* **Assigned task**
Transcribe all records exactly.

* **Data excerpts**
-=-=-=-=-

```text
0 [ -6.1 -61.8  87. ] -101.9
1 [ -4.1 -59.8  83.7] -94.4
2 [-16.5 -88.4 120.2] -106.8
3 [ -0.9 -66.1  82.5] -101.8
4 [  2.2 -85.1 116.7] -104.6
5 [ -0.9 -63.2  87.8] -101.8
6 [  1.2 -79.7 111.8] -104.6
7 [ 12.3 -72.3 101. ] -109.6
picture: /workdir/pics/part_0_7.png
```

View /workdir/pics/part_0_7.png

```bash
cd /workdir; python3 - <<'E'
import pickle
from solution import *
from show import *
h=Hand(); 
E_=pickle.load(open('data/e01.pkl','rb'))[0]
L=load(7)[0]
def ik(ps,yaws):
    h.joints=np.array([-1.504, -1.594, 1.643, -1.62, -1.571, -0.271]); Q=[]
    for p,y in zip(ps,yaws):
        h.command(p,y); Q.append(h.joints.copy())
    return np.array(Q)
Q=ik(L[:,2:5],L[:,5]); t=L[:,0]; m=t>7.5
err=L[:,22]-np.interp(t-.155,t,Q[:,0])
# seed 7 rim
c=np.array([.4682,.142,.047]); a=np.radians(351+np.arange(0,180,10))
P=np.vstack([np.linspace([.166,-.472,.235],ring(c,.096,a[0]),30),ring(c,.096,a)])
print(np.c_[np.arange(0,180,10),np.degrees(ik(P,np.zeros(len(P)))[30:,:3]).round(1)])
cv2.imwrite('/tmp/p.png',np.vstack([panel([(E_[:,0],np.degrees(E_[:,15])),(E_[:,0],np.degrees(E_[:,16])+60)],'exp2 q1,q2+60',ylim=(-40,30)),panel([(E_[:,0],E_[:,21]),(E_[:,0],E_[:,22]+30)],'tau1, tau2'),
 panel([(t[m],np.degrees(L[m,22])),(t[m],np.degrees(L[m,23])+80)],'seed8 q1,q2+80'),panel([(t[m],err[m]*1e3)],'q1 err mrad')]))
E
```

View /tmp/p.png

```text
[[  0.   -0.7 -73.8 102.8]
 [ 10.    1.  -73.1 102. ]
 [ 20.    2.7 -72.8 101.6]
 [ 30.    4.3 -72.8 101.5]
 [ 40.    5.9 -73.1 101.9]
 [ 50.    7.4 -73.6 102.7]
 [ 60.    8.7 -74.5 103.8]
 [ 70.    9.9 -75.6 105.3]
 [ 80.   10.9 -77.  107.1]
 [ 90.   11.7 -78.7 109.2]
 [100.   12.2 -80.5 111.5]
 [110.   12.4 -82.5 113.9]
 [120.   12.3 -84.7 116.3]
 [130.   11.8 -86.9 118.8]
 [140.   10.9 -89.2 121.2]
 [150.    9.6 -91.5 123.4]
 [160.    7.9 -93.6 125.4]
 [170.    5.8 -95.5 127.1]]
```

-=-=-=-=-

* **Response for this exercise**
```text
0 [ -6.1 -61.8  87. ] -101.9
1 [ -4.1 -59.8  83.7] -94.4
2 [-16.5 -88.4 120.2] -106.8
3 [ -0.9 -66.1  82.5] -101.8
4 [  2.2 -85.1 116.7] -104.6
5 [ -0.9 -63.2  87.8] -101.8
6 [  1.2 -79.7 111.8] -104.6
7 [ 12.3 -72.3 101. ] -109.6
picture: /workdir/pics/part_0_7.png
```

View /workdir/pics/part_0_7.png

```bash
cd /workdir; python3 - <<'E'
import pickle
from solution import *
from show import *
h=Hand(); 
E_=pickle.load(open('data/e01.pkl','rb'))[0]
L=load(7)[0]
def ik(ps,yaws):
    h.joints=np.array([-1.504, -1.594, 1.643, -1.62, -1.571, -0.271]); Q=[]
    for p,y in zip(ps,yaws):
        h.command(p,y); Q.append(h.joints.copy())
    return np.array(Q)
Q=ik(L[:,2:5],L[:,5]); t=L[:,0]; m=t>7.5
err=L[:,22]-np.interp(t-.155,t,Q[:,0])
# seed 7 rim
c=np.array([.4682,.142,.047]); a=np.radians(351+np.arange(0,180,10))
P=np.vstack([np.linspace([.166,-.472,.235],ring(c,.096,a[0]),30),ring(c,.096,a)])
print(np.c_[np.arange(0,180,10),np.degrees(ik(P,np.zeros(len(P)))[30:,:3]).round(1)])
cv2.imwrite('/tmp/p.png',np.vstack([panel([(E_[:,0],np.degrees(E_[:,15])),(E_[:,0],np.degrees(E_[:,16])+60)],'exp2 q1,q2+60',ylim=(-40,30)),panel([(E_[:,0],E_[:,21]),(E_[:,0],E_[:,22]+30)],'tau1, tau2'),
 panel([(t[m],np.degrees(L[m,22])),(t[m],np.degrees(L[m,23])+80)],'seed8 q1,q2+80'),panel([(t[m],err[m]*1e3)],'q1 err mrad')]))
E
```

View /tmp/p.png

```text
[[  0.   -0.7 -73.8 102.8]
 [ 10.    1.  -73.1 102. ]
 [ 20.    2.7 -72.8 101.6]
 [ 30.    4.3 -72.8 101.5]
 [ 40.    5.9 -73.1 101.9]
 [ 50.    7.4 -73.6 102.7]
 [ 60.    8.7 -74.5 103.8]
 [ 70.    9.9 -75.6 105.3]
 [ 80.   10.9 -77.  107.1]
 [ 90.   11.7 -78.7 109.2]
 [100.   12.2 -80.5 111.5]
 [110.   12.4 -82.5 113.9]
 [120.   12.3 -84.7 116.3]
 [130.   11.8 -86.9 118.8]
 [140.   10.9 -89.2 121.2]
 [150.    9.6 -91.5 123.4]
 [160.    7.9 -93.6 125.4]
 [170.    5.8 -95.5 127.1]]
```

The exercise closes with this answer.